Le piccole comunità di indigeni del Sud America sono funestate dal 40% degli omicidi ambientali. I mandanti: governi e multinazionali
(Rinnovabili.it) – Due a settimana. Il ritmico succedersi degli omicidi ambientali tenta di spezzare la resistenza di uomini e donne di tutto il mondo, che prendono posizione contro la distruzione dell’ecosistema e delle loro comunità. Alcuni li ha ammazzati la polizia durante manifestazioni di protesta, altri i sicari delle multinazionali. Mentre le aziende vanno in cerca di nuove terre da sfruttare, le persone che si oppongono stanno pagando il prezzo più alto. Quello della vita. Sono almeno 116 gli attivisti uccisi nel 2014 secondo un report di Global Witness, Ong internazionale in difesa dell’ambiente e della società civile. Il dossier si intitola “Quanti altri ancora?” ed è stato rilasciato stamattina. L’anno scorso, il numero dei morti assassinati per aver tentato di salvaguardare i propri diritti, opponendosi allo sfruttamento industriale del proprio territorio, è stato quasi doppio rispetto a quello dei giornalisti uccisi nello stesso periodo. Il 40% delle vittime erano indigeni, cifra che date le esigue proporzioni delle comunità oggi esistenti, risuona di una sinistra eco: quella della pulizia etnica.

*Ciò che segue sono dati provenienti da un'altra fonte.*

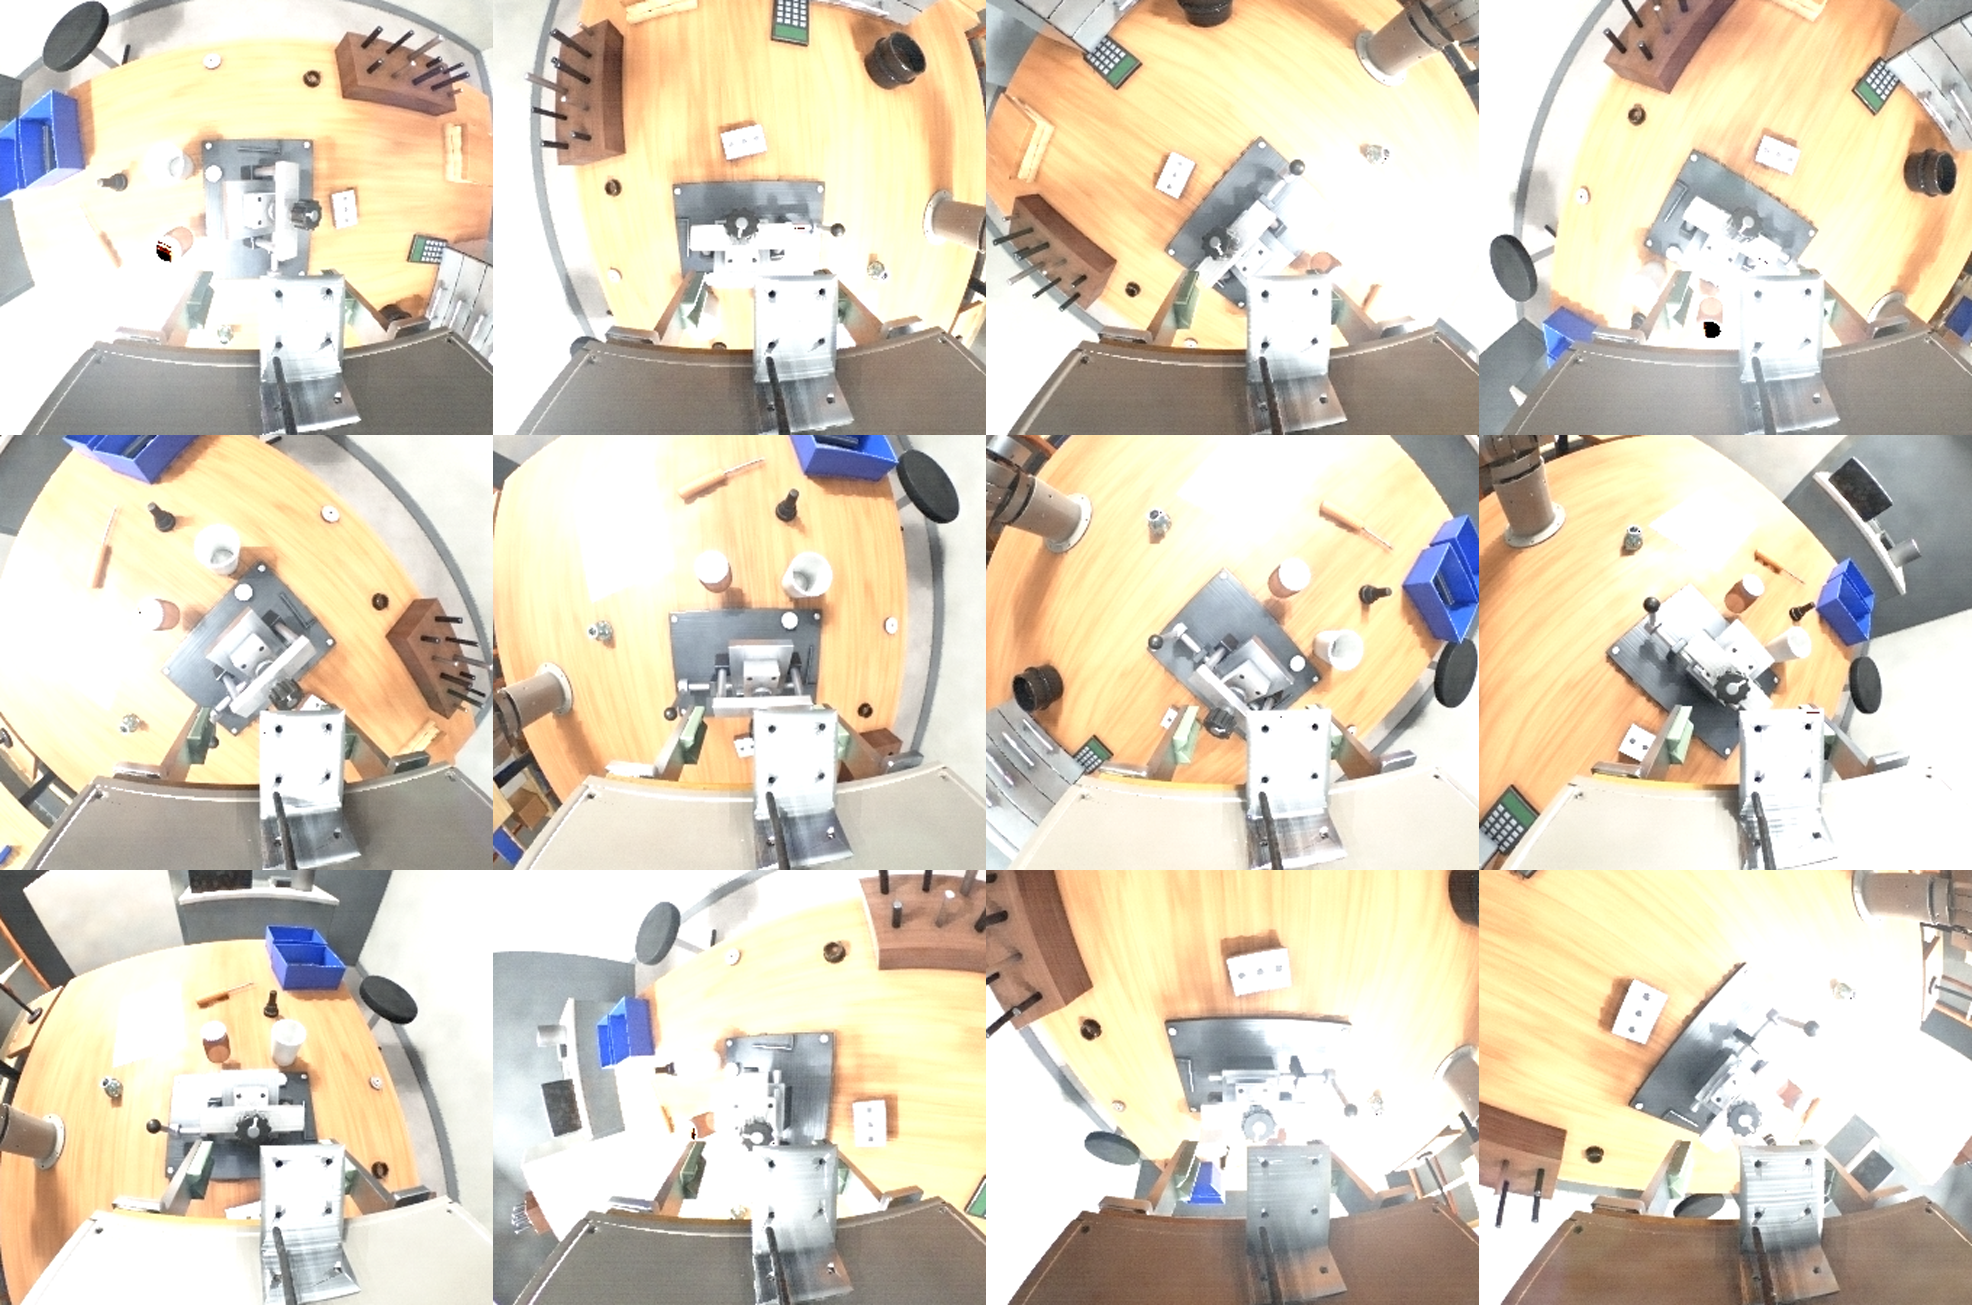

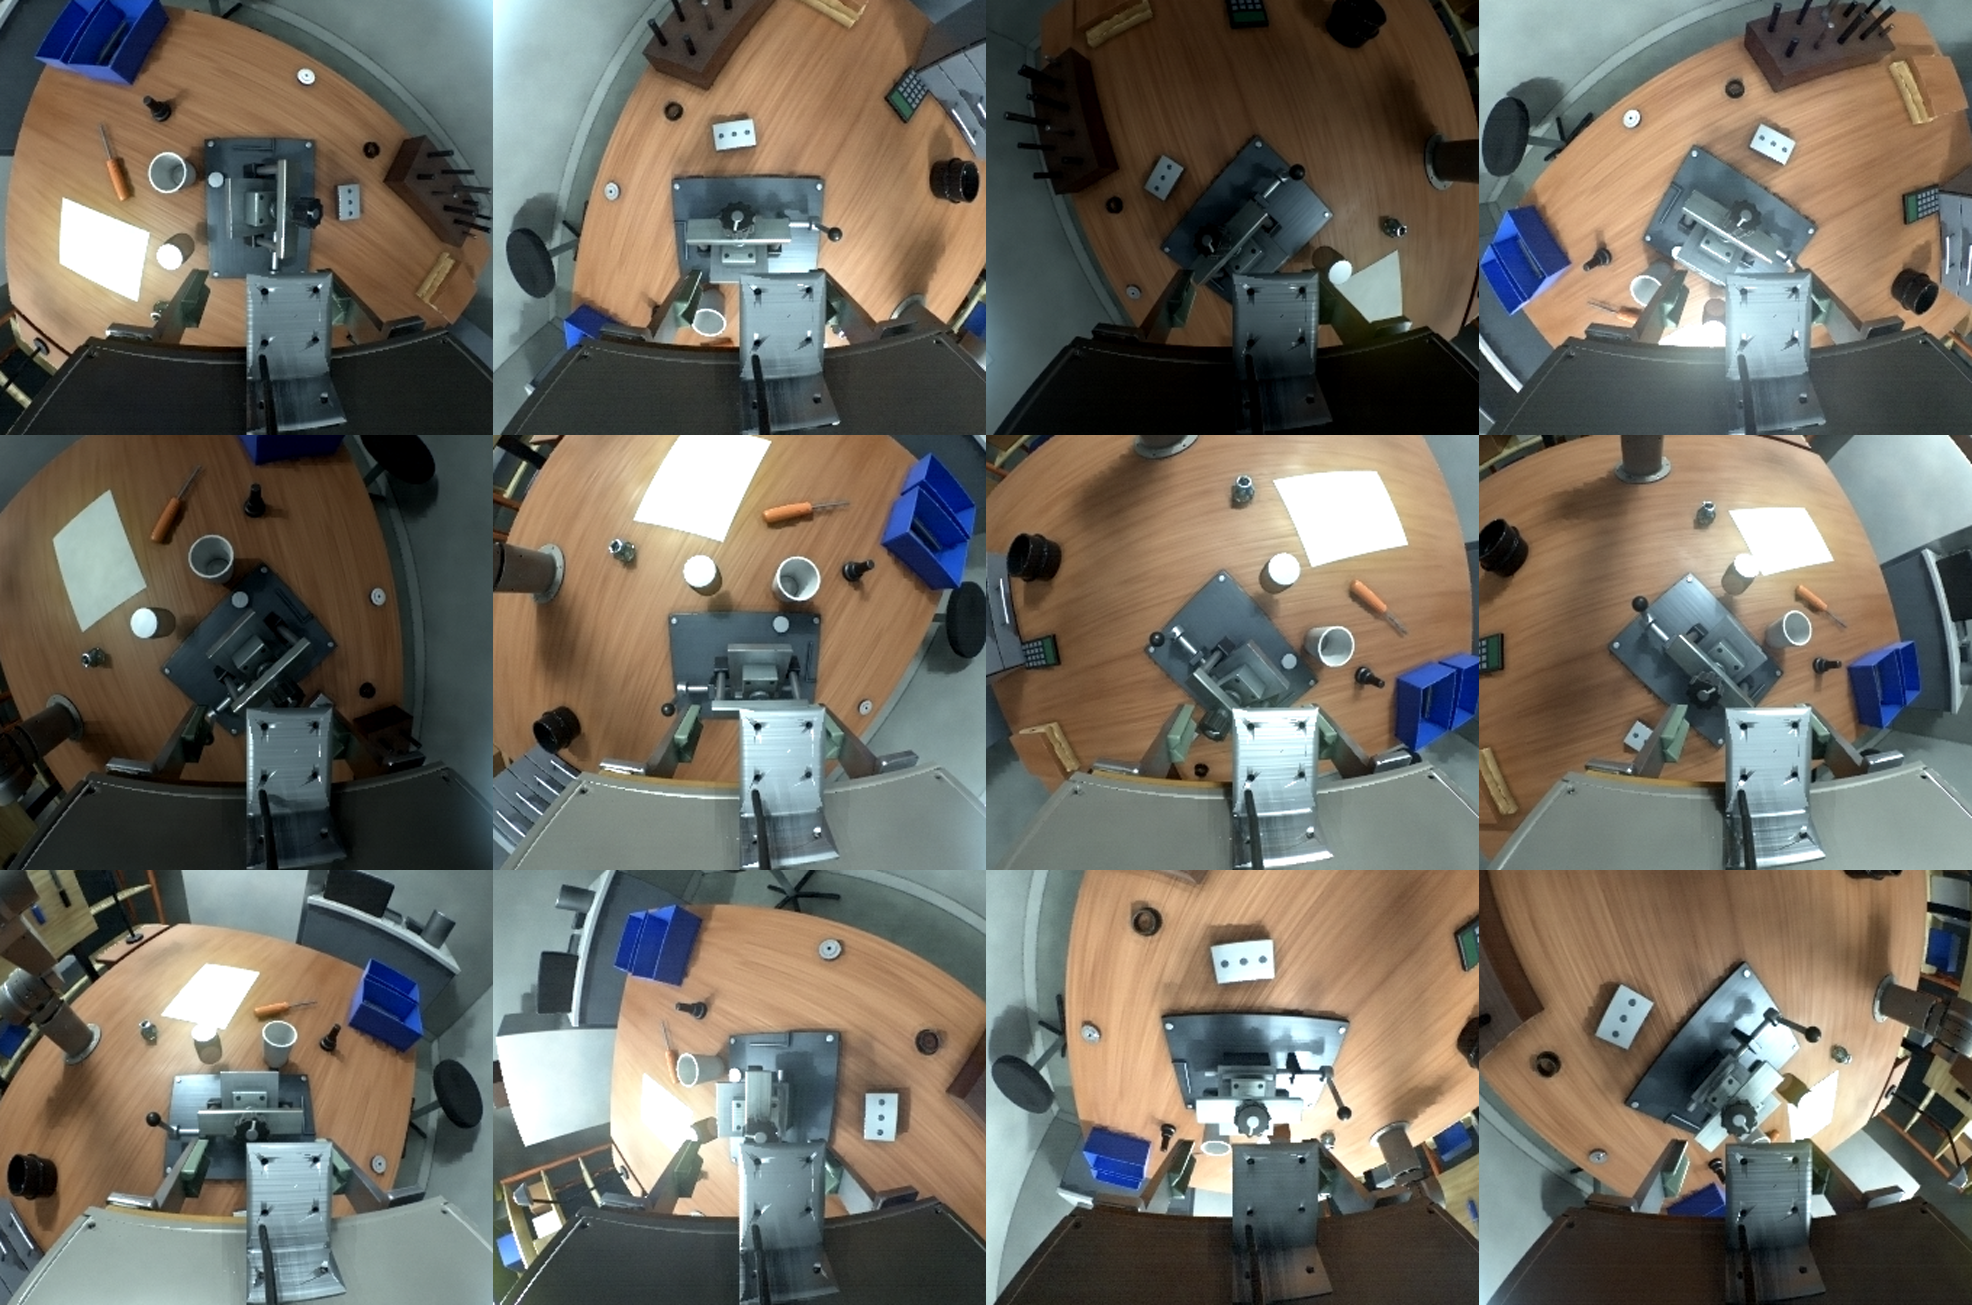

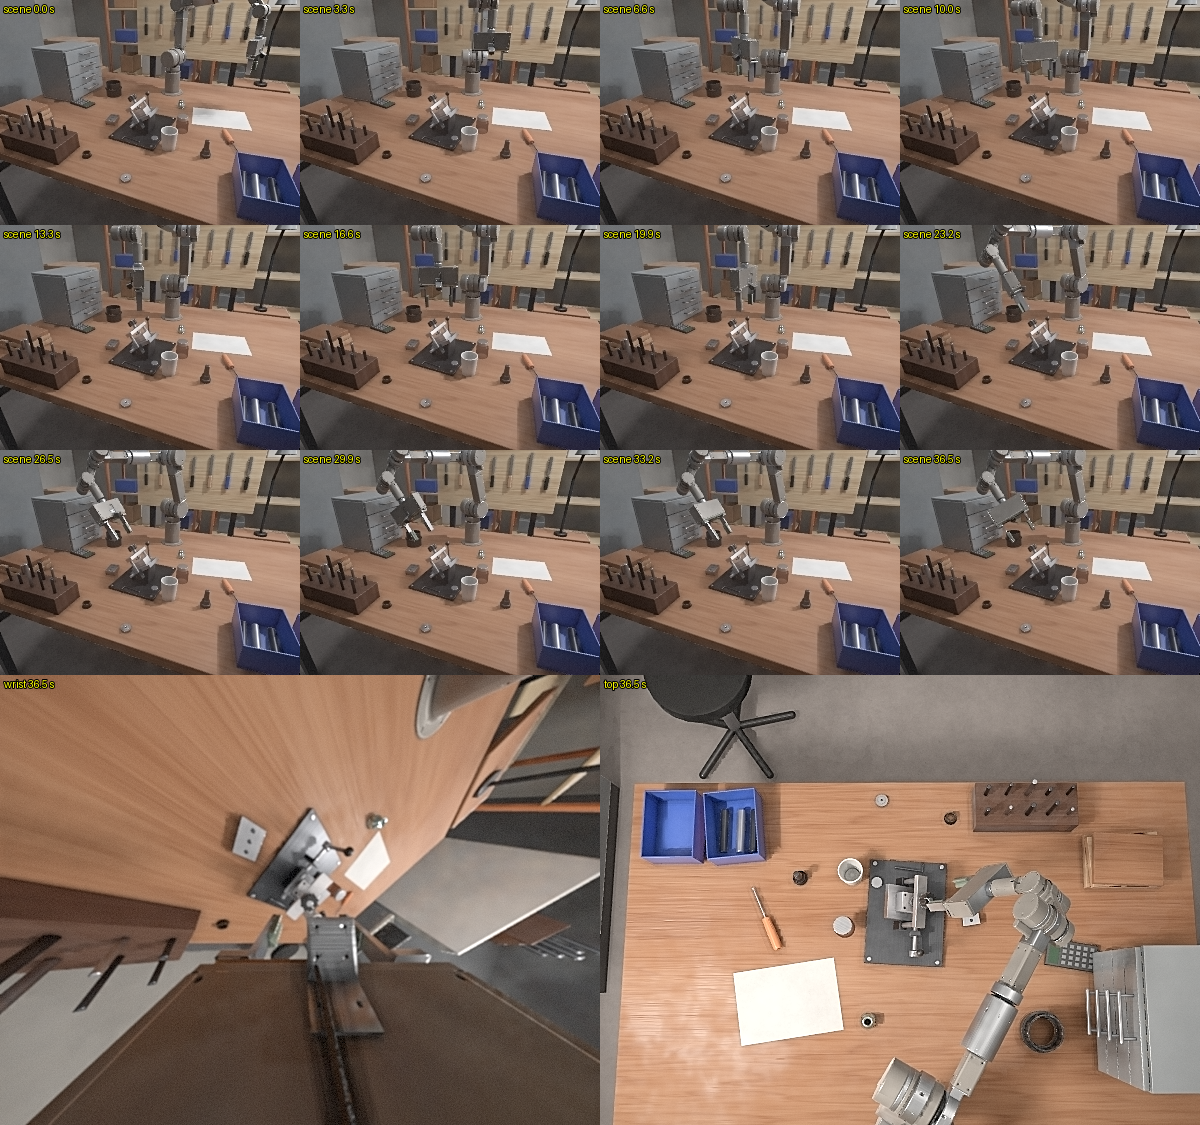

In particolare, la macabra conta rileva 29 morti in Brasile, 25 in Colombia, 12 in Honduras, 9 in Perù, 5 in Guatemala, 3 in Messico e Paraguay e uno sia in Ecuador che in Costa Rica. È probabile, tuttavia, che il numero reale delle vittime sia più alto. Molti dei delitti che Global Witness è riuscita a censire sono stati perpetrati in villaggi remoti o nel profondo della giungla, dove le comunità non hanno accesso alle comunicazioni e ai media. Sono uomini e donne lasciati soli, trattati come nemici dello Stato e barbaramente massacrati nel silenzio.
La maggior parte delle vittime è figlia delle controversie contro le grandi dighe, l’estrazione mineraria e la deforestazione. Quasi tre quarti dei morti vengono dal Sud America, dove queste invasioni dal tono imperialista sono state la testa d’ariete della voracità del progresso, giunta a spezzare l’armonico corso della vita nelle foreste tropicali.
Oltre agli omicidi, il report rende pubblici anche molti casi di violenza e intimidazione, con testimonianze di attivisti che hanno subito minacce, percosse e processi per terrorismo, colpevoli di frenare il cosiddetto “sviluppo”. Il Paese più a rischio, per quanto il Brasile detenga il primato in numeri assoluti, secondo Global Witness è l’Honduras. Qui sarebbero 101 le vittime dal 2002 al 2014, il più alto numero di omicidi pro capite.